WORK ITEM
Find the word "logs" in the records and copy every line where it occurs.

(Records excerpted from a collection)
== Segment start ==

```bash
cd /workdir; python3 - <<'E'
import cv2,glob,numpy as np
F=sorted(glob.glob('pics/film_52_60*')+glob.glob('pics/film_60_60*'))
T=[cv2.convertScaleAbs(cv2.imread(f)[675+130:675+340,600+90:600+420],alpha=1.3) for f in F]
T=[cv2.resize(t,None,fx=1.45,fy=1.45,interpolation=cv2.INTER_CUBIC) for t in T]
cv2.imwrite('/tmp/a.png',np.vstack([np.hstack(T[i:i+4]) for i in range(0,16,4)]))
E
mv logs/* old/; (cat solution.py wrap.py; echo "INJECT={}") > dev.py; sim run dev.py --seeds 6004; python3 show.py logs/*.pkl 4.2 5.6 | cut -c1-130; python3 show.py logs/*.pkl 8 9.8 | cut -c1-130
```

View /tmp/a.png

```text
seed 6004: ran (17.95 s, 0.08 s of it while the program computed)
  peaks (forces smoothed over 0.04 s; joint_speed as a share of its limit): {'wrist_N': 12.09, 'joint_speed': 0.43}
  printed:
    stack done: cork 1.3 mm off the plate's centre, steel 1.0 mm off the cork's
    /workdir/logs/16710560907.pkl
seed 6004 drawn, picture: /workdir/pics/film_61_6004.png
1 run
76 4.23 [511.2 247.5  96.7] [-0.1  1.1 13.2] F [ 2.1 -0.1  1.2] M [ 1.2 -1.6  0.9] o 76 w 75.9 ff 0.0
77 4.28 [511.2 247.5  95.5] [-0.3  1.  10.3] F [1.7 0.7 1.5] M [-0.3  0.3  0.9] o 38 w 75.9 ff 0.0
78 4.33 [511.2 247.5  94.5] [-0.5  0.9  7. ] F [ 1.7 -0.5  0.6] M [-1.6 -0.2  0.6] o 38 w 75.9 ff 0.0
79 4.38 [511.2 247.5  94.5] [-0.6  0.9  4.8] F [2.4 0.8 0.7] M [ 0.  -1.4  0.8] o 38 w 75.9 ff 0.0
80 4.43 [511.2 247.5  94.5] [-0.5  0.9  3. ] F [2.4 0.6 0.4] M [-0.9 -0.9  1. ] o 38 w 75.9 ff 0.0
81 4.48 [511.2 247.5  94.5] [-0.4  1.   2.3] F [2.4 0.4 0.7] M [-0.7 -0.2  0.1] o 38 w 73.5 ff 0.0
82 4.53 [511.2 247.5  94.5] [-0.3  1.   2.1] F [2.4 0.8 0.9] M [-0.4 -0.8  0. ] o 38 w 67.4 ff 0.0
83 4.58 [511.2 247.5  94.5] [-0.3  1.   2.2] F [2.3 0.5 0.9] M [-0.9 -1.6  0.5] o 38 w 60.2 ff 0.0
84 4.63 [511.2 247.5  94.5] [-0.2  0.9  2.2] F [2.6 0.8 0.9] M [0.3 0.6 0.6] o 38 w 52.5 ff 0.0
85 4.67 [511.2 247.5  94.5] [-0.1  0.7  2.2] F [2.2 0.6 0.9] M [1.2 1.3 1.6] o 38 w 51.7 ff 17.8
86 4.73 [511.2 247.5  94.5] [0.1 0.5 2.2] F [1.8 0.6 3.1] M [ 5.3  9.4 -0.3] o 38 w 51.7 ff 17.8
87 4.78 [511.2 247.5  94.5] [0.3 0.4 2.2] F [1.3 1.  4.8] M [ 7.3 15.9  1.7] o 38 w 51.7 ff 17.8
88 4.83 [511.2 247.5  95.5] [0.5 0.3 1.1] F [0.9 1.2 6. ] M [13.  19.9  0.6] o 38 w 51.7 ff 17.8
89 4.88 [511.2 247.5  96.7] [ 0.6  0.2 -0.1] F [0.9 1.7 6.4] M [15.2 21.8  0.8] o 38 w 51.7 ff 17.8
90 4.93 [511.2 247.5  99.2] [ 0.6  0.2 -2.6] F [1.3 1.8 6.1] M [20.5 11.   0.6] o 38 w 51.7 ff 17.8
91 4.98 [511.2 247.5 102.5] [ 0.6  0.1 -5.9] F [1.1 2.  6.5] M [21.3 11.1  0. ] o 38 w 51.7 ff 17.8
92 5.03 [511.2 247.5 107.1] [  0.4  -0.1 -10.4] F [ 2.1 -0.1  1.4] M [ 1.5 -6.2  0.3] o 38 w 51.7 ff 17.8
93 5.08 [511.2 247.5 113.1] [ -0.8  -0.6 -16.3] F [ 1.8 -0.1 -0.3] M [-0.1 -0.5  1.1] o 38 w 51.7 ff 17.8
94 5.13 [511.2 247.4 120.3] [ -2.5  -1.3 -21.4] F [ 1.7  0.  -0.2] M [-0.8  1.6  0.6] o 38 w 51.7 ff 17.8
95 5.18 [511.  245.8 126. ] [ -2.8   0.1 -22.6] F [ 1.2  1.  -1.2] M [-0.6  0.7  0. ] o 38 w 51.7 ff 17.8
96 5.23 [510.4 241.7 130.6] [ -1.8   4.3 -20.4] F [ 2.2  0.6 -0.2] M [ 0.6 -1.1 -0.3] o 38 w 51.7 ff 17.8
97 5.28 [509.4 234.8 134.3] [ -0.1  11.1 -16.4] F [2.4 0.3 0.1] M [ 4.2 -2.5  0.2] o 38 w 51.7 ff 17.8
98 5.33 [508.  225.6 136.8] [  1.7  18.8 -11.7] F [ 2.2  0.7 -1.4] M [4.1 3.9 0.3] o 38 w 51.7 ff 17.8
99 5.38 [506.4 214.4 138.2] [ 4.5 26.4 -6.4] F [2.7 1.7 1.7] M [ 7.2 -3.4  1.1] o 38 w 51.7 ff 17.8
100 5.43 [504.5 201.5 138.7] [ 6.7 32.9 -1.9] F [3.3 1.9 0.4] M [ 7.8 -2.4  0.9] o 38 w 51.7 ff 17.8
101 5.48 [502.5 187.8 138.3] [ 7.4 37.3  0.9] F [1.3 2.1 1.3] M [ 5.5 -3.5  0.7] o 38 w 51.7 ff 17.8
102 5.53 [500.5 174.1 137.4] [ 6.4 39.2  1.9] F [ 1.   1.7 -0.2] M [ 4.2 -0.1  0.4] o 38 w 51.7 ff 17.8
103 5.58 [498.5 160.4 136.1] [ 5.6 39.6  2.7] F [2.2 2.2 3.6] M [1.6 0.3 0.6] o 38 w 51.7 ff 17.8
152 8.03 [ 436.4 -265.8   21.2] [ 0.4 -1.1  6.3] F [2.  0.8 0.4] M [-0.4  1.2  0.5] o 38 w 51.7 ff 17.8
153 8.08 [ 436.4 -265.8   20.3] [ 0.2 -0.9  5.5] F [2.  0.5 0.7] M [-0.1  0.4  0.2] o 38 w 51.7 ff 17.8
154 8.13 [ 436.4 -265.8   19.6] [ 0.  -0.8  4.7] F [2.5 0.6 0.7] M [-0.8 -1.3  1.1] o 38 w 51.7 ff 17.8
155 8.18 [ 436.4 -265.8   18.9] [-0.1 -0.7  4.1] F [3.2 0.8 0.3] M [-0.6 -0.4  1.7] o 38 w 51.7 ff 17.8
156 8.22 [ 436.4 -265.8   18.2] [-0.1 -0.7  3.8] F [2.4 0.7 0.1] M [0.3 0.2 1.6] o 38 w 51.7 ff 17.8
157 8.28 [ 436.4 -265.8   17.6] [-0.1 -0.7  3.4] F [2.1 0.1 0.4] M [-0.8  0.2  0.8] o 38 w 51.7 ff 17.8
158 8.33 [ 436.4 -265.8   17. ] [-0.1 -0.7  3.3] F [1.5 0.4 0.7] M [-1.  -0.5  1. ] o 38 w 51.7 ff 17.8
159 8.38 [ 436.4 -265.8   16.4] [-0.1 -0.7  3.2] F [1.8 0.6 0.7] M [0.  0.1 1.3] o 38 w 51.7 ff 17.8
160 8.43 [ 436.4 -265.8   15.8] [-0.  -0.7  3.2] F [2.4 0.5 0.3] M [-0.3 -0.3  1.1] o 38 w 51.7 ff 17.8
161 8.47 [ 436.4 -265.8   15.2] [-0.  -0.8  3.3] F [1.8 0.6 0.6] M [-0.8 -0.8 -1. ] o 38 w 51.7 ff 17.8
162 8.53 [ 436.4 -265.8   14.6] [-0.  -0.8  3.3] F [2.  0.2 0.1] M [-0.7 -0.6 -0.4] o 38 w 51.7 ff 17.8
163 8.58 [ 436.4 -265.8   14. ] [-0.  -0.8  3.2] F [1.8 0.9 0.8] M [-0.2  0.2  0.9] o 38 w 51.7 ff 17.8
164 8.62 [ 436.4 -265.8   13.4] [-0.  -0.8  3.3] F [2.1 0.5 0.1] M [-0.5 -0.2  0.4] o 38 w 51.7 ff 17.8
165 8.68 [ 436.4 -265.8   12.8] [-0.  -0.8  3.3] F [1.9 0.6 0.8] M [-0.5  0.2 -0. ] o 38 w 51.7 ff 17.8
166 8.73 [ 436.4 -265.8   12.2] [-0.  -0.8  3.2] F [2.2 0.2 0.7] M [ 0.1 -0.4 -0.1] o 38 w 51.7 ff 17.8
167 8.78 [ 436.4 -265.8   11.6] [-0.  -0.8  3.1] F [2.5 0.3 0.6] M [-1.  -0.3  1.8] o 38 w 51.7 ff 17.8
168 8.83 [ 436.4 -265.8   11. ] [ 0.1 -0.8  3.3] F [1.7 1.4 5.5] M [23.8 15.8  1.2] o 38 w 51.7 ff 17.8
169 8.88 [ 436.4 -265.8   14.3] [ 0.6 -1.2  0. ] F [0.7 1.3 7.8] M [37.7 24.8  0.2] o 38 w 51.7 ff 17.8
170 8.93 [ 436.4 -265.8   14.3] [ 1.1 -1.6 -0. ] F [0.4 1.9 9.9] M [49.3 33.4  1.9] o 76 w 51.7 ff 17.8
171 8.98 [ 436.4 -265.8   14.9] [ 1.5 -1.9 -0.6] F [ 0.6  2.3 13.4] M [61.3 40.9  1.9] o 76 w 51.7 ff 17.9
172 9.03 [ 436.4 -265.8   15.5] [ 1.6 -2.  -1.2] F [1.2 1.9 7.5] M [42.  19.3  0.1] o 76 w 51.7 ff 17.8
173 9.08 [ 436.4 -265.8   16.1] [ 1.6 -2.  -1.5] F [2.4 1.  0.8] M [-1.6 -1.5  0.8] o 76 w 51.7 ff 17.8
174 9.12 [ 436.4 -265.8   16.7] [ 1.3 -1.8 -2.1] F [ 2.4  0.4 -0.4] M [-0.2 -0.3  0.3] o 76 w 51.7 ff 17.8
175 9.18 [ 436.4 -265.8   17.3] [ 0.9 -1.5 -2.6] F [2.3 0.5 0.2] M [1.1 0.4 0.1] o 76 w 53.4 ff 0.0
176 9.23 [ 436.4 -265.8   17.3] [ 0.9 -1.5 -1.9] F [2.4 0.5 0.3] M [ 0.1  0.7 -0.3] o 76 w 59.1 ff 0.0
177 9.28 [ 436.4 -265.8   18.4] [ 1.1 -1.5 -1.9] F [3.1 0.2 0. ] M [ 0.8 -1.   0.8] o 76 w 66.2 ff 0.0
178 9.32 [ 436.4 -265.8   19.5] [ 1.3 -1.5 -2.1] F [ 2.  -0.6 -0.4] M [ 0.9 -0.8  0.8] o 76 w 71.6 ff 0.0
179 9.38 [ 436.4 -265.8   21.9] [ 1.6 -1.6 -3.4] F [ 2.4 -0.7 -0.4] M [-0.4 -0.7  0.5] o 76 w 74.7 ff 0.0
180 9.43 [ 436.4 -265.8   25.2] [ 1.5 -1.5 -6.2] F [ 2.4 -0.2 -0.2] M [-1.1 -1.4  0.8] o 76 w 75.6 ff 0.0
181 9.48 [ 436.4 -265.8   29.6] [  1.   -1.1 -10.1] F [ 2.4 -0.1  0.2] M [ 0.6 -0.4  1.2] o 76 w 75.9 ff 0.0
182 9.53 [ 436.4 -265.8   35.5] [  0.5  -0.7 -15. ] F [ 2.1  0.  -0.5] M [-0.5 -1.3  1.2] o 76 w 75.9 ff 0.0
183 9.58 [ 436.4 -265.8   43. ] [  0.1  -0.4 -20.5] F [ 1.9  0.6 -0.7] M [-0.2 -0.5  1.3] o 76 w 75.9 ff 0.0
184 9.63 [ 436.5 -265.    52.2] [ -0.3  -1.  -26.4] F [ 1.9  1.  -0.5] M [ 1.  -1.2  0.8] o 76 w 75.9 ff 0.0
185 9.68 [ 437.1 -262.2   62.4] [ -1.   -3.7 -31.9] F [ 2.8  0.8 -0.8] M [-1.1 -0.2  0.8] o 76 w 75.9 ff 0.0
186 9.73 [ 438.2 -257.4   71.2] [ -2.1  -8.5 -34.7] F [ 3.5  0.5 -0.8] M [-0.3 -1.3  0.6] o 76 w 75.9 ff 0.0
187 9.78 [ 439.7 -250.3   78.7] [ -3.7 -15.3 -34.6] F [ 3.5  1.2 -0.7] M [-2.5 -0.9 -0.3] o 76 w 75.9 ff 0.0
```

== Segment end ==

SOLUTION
mv logs/* old/; (cat solution.py wrap.py; echo "INJECT={}") > dev.py; sim run dev.py --seeds 6004; python3 show.py logs/*.pkl 4.2 5.6 | cut -c1-130; python3 show.py logs/*.pkl 8 9.8 | cut -c1-130
    /workdir/logs/16710560907.pkl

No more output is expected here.